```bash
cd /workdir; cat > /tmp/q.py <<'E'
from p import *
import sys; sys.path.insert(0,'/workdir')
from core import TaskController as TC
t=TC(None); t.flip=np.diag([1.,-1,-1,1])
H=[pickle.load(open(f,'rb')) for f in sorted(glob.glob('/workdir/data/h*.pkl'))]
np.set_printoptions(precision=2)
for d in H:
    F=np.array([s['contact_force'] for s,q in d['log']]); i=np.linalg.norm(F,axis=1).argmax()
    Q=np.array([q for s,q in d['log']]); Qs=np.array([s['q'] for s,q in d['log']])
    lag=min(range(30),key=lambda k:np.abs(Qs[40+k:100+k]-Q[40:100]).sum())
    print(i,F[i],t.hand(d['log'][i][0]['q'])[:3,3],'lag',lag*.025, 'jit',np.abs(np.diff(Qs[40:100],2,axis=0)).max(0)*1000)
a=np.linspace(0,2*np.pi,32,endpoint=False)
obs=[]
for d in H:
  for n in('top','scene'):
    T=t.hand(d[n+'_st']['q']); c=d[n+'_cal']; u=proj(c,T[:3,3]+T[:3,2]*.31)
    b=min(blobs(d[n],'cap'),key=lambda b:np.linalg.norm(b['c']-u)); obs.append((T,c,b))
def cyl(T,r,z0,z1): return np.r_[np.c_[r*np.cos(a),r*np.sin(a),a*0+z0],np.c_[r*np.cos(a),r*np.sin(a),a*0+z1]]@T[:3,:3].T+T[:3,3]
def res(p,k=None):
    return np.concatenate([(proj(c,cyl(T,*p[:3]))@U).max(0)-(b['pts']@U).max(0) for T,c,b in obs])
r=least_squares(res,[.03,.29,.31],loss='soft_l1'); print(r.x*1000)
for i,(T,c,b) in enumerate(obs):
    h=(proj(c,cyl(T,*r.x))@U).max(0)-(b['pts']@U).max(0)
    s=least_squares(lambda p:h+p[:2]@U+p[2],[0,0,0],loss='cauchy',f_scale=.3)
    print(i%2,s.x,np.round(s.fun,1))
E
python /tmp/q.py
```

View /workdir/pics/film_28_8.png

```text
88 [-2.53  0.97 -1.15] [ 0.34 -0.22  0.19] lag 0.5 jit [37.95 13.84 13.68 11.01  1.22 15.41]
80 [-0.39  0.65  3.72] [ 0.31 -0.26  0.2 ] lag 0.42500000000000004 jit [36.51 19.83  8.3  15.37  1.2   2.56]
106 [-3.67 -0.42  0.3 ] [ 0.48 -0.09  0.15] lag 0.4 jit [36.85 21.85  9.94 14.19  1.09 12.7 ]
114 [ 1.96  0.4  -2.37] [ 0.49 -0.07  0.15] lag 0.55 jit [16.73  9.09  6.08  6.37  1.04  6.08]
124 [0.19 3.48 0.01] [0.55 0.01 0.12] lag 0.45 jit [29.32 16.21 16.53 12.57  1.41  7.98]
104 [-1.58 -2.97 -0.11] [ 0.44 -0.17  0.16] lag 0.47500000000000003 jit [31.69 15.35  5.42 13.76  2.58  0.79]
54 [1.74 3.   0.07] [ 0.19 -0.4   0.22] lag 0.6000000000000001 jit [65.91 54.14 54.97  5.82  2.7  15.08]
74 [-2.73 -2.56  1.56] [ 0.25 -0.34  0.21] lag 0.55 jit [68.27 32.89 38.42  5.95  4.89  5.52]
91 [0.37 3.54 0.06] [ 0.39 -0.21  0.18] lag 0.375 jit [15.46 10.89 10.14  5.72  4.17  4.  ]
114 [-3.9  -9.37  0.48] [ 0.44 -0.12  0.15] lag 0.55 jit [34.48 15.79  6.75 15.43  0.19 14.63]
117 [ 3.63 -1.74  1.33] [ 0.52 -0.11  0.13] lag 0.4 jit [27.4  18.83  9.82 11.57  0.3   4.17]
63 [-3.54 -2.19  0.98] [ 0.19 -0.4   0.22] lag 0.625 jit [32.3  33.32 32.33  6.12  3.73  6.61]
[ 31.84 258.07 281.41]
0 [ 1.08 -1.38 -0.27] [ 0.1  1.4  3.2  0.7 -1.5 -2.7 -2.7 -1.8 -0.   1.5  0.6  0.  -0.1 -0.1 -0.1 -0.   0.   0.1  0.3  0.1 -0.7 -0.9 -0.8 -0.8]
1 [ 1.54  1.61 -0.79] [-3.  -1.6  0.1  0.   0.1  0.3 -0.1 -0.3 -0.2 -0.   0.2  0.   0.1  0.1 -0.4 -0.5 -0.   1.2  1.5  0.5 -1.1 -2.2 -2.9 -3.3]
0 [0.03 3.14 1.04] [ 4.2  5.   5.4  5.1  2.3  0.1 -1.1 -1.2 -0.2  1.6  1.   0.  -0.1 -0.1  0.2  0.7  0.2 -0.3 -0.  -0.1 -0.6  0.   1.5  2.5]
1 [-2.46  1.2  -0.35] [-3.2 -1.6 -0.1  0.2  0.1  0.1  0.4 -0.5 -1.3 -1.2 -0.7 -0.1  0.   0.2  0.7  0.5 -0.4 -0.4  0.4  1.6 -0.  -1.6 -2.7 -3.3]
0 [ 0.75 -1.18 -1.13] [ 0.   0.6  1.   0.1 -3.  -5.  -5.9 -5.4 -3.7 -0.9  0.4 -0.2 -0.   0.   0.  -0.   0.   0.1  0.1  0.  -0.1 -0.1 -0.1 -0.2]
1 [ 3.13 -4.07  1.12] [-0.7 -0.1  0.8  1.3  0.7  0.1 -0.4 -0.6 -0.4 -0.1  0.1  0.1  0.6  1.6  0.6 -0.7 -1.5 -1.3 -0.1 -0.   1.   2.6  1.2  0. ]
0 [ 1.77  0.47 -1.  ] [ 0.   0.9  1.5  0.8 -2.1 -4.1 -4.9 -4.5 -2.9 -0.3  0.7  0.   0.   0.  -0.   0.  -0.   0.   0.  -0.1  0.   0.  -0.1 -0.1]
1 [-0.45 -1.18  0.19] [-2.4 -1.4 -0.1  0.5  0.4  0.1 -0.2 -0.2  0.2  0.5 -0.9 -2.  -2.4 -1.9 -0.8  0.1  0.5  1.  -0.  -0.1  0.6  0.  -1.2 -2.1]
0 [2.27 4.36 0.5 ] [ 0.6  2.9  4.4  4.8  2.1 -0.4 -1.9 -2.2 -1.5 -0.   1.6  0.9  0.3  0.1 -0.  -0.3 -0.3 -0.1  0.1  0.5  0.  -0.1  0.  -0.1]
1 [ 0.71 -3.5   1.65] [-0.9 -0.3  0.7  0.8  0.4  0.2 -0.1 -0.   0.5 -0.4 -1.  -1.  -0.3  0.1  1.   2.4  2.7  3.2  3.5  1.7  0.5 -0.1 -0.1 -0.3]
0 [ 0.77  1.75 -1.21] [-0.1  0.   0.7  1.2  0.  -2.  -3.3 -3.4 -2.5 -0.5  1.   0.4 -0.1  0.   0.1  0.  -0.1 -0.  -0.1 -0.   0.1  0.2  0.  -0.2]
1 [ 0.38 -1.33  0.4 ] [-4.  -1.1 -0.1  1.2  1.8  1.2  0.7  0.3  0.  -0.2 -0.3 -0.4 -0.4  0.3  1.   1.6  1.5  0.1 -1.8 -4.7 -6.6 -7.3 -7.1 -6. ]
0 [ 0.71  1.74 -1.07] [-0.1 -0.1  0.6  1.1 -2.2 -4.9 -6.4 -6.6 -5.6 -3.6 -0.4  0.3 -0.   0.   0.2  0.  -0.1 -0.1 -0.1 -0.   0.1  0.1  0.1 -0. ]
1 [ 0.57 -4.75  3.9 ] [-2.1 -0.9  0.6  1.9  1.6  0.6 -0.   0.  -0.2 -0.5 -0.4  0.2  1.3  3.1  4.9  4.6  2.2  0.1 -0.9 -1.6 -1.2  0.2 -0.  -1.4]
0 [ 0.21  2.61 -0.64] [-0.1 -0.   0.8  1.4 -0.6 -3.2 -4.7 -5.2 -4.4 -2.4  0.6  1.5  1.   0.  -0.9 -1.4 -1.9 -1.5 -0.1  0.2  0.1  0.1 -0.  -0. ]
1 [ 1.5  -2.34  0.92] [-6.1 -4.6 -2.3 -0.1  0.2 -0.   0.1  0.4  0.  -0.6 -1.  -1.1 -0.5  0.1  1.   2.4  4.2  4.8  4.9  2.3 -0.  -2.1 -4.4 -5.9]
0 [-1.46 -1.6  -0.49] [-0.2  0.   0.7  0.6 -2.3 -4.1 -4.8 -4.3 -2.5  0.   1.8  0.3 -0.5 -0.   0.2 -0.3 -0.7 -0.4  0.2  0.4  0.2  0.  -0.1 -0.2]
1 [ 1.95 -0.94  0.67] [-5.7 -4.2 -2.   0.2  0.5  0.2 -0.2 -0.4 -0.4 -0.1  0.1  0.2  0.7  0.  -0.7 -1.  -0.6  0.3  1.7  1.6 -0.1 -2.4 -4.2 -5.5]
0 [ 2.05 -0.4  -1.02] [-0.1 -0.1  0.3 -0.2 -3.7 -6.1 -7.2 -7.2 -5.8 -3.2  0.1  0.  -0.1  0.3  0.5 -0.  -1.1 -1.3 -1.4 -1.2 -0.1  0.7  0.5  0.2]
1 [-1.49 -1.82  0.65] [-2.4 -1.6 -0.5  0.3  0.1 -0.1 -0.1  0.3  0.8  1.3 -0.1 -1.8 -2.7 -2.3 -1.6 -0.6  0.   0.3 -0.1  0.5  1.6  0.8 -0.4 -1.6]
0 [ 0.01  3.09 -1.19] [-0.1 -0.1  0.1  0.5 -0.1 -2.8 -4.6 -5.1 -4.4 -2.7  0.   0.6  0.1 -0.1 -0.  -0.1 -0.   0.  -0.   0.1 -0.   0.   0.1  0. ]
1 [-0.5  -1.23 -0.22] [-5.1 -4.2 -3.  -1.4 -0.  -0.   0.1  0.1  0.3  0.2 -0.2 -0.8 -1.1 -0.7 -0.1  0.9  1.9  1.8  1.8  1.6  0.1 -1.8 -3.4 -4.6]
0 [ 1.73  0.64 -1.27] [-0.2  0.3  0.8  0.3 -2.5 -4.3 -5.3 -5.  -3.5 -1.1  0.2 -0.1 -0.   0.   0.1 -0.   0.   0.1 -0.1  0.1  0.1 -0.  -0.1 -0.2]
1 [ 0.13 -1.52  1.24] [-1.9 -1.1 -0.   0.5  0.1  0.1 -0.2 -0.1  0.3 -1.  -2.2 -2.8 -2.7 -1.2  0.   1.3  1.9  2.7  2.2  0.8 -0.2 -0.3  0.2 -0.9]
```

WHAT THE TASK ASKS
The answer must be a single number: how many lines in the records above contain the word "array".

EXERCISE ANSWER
2